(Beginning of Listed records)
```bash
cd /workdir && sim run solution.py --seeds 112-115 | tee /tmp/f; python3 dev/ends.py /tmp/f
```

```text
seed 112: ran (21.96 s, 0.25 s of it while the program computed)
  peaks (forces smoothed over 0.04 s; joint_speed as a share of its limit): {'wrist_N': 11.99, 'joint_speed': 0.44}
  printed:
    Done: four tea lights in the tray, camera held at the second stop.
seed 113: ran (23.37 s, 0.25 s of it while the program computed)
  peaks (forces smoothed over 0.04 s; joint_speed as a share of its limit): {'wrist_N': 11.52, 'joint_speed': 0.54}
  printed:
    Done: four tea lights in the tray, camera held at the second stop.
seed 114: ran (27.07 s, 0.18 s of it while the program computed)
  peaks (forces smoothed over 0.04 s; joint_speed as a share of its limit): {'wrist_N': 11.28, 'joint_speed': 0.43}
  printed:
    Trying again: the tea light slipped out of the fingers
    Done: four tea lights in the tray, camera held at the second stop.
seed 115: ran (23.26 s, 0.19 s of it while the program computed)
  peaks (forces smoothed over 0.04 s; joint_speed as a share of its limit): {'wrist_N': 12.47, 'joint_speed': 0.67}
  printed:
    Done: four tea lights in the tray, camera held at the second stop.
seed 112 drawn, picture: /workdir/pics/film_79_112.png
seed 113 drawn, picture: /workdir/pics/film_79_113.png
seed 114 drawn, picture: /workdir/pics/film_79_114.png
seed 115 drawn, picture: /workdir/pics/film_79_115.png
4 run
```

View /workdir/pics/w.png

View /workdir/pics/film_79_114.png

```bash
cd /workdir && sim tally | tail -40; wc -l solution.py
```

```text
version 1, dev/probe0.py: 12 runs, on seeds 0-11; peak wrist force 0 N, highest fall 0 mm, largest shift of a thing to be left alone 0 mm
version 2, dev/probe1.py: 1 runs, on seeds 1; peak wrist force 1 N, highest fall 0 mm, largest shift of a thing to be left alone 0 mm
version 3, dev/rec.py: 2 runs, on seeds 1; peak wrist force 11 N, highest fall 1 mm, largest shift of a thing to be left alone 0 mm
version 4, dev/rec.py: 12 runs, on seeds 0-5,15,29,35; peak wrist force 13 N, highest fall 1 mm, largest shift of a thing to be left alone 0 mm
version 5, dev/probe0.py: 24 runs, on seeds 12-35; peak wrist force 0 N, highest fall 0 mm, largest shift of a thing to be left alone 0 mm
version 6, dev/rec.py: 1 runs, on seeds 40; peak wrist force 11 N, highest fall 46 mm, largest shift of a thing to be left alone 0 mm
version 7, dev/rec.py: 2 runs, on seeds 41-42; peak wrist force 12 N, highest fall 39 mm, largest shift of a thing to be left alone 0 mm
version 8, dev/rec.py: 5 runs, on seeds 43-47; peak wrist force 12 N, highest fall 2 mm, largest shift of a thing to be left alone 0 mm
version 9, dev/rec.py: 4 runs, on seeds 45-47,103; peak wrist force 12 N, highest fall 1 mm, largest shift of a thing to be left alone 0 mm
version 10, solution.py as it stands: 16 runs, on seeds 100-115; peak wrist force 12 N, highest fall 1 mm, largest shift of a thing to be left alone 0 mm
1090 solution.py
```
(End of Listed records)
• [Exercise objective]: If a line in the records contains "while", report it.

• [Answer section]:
seed 112: ran (21.96 s, 0.25 s of it while the program computed)
seed 113: ran (23.37 s, 0.25 s of it while the program computed)
seed 114: ran (27.07 s, 0.18 s of it while the program computed)
seed 115: ran (23.26 s, 0.19 s of it while the program computed)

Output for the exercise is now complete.